In late 1997, I landed at Sydney airport, having flown in from Broome, and was about to make my way back to St Canice’s Church in Kings Cross.  Gough and the good “Dame Margaret” (as he liked to refer to his beloved) were there.  He offered me a lift in their government limousine.  On arrival at the church, I asked whether he liked mangoes as I had some splendid ones from the Kimberley.  He replied, “I do, and Dame Margaret loves them.”  A few weeks later, I was preparing for the funeral of Nugget Coombs in St Marys Cathedral Sydney. There had been a little tension in the background between Prime Minister John Howard’s office and Aboriginal leader Patrick Dodson about what should be said in Dodson’s eulogy about Aboriginal self-determination and conflict with government. It was at the height of controversy over the Wik ten point plan.  Some last minute changes were made to Dodson’s text.   With only minutes to spare, I made it out onto the front steps of the cathedral to welcome the official mourning party including Mr Howard, Mr Dodson and Sir William Deane.  The TV cameras were in close proximity.  Then up the steps came Gough oblivious of all controversy.  He grasped me firmly by the hand and with that glint in the eye said, “Father, the mangoes were magnificent.”  It was a blessed moment.

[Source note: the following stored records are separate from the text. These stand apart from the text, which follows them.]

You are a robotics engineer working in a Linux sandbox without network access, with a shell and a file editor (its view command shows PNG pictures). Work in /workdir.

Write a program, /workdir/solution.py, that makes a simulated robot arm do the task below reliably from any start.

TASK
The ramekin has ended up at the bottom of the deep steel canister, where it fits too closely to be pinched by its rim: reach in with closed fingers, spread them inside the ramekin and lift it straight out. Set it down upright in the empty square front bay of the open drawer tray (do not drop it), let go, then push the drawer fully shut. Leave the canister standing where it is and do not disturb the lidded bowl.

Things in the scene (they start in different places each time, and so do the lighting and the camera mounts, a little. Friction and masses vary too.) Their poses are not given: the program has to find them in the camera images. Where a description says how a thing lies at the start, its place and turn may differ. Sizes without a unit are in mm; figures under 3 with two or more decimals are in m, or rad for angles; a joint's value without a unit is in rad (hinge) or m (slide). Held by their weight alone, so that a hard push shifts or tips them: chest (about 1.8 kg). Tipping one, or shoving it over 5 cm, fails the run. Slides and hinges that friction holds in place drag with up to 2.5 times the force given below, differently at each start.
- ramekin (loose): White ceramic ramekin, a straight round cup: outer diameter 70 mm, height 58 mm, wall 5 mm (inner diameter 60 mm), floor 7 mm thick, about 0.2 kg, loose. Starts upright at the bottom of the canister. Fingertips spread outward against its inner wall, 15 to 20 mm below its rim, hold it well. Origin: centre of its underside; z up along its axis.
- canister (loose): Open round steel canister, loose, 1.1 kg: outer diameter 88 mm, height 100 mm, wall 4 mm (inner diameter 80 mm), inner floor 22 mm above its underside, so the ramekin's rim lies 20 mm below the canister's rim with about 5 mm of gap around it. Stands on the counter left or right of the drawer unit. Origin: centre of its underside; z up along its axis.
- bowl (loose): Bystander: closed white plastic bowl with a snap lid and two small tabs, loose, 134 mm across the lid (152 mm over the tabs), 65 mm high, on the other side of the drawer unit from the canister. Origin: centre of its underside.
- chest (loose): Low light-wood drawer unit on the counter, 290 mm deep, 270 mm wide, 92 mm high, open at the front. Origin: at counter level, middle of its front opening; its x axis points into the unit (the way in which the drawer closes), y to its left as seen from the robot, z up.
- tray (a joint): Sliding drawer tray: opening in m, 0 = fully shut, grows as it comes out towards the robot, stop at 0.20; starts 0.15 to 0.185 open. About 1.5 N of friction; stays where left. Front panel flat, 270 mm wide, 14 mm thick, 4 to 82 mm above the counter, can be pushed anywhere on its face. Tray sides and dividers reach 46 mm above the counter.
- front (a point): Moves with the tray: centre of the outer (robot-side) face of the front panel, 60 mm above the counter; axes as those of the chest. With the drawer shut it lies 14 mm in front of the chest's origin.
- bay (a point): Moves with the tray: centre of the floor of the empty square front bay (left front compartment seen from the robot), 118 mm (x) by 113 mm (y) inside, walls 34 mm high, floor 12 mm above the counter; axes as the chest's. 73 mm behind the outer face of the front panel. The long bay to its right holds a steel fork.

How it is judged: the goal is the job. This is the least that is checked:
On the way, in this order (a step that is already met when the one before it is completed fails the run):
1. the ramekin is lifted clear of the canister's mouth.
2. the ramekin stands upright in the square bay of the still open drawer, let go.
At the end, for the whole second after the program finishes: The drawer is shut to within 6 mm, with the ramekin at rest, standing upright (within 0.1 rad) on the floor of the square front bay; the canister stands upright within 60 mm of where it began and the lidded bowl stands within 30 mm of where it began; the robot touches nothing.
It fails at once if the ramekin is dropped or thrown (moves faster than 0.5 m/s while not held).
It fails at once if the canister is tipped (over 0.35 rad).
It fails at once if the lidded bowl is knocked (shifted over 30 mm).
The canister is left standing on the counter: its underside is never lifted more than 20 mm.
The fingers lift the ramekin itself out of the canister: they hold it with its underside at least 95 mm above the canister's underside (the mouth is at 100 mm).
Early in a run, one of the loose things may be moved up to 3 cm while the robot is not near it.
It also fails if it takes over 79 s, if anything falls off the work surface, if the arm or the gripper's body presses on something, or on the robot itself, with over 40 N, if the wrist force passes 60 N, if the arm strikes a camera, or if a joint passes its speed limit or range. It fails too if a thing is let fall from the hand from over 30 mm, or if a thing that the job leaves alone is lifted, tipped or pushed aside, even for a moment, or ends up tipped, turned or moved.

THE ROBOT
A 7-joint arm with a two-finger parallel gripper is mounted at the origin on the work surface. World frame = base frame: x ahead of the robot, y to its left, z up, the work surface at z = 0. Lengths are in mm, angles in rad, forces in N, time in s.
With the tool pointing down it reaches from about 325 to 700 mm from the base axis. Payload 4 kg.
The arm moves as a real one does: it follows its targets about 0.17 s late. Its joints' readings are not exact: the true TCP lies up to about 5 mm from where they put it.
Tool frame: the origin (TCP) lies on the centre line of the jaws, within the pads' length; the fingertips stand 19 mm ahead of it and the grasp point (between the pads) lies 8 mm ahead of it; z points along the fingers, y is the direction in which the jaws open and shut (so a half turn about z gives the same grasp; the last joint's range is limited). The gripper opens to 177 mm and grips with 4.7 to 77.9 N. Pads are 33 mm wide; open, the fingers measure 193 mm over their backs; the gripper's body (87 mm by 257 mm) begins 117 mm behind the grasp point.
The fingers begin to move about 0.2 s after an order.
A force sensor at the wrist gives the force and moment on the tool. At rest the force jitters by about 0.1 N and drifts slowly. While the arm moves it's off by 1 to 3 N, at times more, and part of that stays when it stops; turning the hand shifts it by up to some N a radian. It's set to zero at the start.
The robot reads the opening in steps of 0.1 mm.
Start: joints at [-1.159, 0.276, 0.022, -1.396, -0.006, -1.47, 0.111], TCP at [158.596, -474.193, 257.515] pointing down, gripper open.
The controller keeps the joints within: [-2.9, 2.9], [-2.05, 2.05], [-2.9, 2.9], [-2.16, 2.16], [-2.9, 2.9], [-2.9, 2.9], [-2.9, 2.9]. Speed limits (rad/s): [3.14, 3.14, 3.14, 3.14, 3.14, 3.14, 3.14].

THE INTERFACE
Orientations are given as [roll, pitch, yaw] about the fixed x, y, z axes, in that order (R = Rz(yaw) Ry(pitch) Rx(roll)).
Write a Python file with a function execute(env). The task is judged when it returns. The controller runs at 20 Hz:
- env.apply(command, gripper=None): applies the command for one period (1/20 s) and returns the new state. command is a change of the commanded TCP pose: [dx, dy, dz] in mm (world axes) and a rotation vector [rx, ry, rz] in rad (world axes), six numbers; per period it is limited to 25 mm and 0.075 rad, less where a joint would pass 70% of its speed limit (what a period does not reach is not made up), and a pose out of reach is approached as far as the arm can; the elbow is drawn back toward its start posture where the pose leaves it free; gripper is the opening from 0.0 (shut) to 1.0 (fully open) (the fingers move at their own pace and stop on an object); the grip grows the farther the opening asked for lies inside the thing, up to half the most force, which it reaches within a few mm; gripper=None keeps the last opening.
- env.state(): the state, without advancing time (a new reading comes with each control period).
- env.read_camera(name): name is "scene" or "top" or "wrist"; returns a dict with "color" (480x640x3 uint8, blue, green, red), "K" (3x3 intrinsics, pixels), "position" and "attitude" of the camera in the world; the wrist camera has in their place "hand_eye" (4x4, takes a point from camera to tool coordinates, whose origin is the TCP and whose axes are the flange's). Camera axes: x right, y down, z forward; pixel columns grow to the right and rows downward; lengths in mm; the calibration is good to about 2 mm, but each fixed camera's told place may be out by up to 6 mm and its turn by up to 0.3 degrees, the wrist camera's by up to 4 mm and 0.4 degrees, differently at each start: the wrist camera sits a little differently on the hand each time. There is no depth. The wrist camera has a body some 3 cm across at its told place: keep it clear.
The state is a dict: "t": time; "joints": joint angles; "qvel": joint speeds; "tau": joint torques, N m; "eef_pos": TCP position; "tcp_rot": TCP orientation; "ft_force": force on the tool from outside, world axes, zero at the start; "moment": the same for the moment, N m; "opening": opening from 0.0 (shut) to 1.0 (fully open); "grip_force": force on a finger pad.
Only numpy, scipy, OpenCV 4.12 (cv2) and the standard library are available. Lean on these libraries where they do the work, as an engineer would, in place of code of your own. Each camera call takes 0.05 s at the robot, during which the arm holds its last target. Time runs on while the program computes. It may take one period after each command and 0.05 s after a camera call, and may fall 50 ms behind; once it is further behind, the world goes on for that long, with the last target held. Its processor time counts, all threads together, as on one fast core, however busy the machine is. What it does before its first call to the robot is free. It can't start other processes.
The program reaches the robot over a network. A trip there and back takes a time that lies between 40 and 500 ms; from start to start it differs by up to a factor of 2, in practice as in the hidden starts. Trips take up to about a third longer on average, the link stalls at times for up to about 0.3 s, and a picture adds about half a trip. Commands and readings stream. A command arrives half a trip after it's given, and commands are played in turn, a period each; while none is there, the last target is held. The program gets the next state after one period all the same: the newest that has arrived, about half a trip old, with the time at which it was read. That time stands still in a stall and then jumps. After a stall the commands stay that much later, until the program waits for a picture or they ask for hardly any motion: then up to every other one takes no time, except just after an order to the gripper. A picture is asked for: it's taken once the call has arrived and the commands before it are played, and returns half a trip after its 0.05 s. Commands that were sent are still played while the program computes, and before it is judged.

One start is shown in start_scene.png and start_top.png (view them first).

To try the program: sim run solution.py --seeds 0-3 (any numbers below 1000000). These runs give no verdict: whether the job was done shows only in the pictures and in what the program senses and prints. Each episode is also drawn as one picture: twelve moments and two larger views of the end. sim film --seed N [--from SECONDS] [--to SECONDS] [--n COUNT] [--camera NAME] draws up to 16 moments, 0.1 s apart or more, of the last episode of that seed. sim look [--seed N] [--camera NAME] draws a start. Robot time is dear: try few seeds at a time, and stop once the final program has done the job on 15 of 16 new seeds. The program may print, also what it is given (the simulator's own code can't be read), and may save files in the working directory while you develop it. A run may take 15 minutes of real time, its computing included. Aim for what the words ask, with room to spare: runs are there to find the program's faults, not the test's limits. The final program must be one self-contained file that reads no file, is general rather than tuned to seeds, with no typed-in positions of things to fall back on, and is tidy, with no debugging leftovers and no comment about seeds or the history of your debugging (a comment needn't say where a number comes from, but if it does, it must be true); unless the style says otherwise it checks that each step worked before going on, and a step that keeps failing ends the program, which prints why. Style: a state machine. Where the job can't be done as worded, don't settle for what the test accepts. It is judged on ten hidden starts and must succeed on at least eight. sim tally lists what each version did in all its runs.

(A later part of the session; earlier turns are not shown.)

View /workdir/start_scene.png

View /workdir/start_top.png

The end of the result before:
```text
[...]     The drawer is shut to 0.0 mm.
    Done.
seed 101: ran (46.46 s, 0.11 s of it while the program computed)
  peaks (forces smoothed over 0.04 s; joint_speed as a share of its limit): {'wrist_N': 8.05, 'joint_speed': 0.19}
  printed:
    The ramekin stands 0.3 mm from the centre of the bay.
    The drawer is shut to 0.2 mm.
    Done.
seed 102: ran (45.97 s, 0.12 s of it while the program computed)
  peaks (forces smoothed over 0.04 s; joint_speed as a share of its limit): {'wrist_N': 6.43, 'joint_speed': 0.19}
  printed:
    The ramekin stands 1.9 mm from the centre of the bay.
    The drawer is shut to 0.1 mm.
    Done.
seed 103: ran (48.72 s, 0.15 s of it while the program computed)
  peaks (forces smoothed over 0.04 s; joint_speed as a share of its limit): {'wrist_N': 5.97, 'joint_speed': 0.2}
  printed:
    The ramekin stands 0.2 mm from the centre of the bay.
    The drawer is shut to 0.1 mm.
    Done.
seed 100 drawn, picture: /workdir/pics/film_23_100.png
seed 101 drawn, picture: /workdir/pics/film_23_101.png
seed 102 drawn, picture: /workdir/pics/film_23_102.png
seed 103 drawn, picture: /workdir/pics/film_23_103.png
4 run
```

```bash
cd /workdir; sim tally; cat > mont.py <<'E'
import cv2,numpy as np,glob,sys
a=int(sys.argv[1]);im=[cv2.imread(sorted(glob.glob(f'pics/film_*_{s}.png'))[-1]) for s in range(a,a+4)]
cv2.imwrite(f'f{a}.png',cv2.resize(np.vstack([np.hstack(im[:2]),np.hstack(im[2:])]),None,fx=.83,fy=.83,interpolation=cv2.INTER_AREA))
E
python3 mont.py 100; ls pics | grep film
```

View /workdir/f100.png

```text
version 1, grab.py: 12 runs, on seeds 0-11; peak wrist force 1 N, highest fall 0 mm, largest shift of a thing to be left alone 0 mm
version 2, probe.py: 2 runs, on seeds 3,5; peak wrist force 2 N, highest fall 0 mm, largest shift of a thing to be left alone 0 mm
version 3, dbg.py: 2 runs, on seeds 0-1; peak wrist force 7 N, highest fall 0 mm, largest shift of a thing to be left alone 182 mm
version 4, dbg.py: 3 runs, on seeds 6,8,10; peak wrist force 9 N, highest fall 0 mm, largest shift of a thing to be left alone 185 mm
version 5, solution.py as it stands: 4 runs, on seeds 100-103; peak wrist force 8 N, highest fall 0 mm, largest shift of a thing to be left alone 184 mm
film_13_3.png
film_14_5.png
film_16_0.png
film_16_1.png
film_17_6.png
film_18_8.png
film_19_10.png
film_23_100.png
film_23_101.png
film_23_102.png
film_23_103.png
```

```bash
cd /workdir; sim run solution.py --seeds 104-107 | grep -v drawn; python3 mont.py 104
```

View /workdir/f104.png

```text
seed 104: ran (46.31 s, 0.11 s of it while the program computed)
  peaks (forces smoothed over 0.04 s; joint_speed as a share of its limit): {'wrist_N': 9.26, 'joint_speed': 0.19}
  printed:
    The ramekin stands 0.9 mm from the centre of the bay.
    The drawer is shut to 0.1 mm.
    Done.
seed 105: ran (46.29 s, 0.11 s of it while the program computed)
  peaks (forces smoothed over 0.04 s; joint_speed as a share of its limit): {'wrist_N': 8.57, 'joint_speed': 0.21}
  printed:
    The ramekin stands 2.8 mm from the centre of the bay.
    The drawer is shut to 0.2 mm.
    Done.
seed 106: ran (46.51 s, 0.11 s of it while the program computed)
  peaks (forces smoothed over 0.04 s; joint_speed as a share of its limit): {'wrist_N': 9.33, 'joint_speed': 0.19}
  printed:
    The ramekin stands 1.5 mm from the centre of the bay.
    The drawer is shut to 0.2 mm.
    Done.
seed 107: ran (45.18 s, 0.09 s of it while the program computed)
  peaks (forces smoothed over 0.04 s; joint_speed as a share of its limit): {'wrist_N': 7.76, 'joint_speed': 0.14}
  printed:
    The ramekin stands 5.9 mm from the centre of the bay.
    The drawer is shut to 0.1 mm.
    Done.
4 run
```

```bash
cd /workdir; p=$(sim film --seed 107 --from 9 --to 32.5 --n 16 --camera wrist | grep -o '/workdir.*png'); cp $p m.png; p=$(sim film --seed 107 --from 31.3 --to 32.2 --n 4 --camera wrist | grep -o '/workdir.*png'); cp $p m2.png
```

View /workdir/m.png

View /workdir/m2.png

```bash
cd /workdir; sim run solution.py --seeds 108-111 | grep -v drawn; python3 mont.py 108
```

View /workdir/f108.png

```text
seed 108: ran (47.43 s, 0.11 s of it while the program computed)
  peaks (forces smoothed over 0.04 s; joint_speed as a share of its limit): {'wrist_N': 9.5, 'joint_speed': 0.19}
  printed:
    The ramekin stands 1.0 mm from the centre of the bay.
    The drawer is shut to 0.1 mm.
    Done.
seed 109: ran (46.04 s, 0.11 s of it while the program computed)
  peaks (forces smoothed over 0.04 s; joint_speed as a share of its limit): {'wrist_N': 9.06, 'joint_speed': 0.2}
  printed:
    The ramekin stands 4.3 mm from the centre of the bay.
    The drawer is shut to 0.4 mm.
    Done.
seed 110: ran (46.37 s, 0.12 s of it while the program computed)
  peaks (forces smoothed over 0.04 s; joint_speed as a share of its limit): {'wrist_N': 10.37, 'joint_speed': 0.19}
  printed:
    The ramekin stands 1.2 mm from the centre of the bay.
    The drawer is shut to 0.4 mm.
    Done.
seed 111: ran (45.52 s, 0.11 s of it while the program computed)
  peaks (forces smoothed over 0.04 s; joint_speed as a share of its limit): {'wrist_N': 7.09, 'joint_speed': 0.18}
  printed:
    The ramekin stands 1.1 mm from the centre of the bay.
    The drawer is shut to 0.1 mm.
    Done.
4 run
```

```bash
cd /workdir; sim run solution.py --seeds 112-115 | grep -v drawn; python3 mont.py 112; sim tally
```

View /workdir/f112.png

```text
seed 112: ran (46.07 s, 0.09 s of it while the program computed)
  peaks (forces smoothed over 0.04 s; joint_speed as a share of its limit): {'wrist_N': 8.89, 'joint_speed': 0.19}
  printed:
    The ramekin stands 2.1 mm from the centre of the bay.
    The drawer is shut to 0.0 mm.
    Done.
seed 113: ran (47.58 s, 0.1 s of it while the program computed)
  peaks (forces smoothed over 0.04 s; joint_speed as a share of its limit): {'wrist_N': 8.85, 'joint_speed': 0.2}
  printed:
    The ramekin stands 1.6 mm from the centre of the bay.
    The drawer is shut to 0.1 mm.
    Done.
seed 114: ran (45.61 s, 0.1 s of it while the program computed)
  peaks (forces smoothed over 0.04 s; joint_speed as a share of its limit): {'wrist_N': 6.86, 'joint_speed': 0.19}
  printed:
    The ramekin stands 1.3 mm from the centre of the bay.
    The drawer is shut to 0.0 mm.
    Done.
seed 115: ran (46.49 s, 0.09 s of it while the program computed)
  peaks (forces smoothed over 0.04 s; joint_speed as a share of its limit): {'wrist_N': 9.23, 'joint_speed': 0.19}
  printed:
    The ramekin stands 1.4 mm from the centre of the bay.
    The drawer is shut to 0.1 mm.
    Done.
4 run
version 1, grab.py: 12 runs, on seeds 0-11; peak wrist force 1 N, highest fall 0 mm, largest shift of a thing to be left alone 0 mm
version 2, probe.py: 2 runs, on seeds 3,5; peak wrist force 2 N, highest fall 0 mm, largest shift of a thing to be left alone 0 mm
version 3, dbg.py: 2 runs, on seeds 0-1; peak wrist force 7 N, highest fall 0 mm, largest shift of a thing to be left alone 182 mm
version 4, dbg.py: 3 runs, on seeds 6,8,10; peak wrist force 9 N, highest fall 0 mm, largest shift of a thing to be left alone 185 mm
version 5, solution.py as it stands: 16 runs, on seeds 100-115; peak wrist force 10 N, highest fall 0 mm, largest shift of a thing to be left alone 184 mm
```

During the service, Gough, who was fond of describing himself as “a fellow traveller – not so much a pillar of the Church but rather one of those flying buttresses you find on European cathedrals”, came up onto the sanctuary to deliver his own eulogy.  This is how he commenced: “Prime Ministers like to describe themselves as the servants of the people. The most striking claim of the Supreme Pontiff is to be the servant of the servants of God. If, in this setting and as the last of the seven Prime Ministers whom Coombs served, I were to suggest an epitaph for him, it would be “the servant of the servants of the people.”  Everyone laughed; we were all at ease; Gough was in command.  He concluded that eulogy with words I now apply to him:

At some time or in some place or in some way the life of everybody in this gathering and in our country would have been touched by Nugget’s manifold activities and enriched by his talents. He was given many talents. He produced great dividends on them. All Australians can say, in the words of the parable, “well done, thou good and faithful servant”.  

We can all join a chorus of “Amen, Alleluia” to that.  Farewell loyal friend of many, dedicated leader of the nation, and visionary servant of the people in the great south land of the Holy Spirit.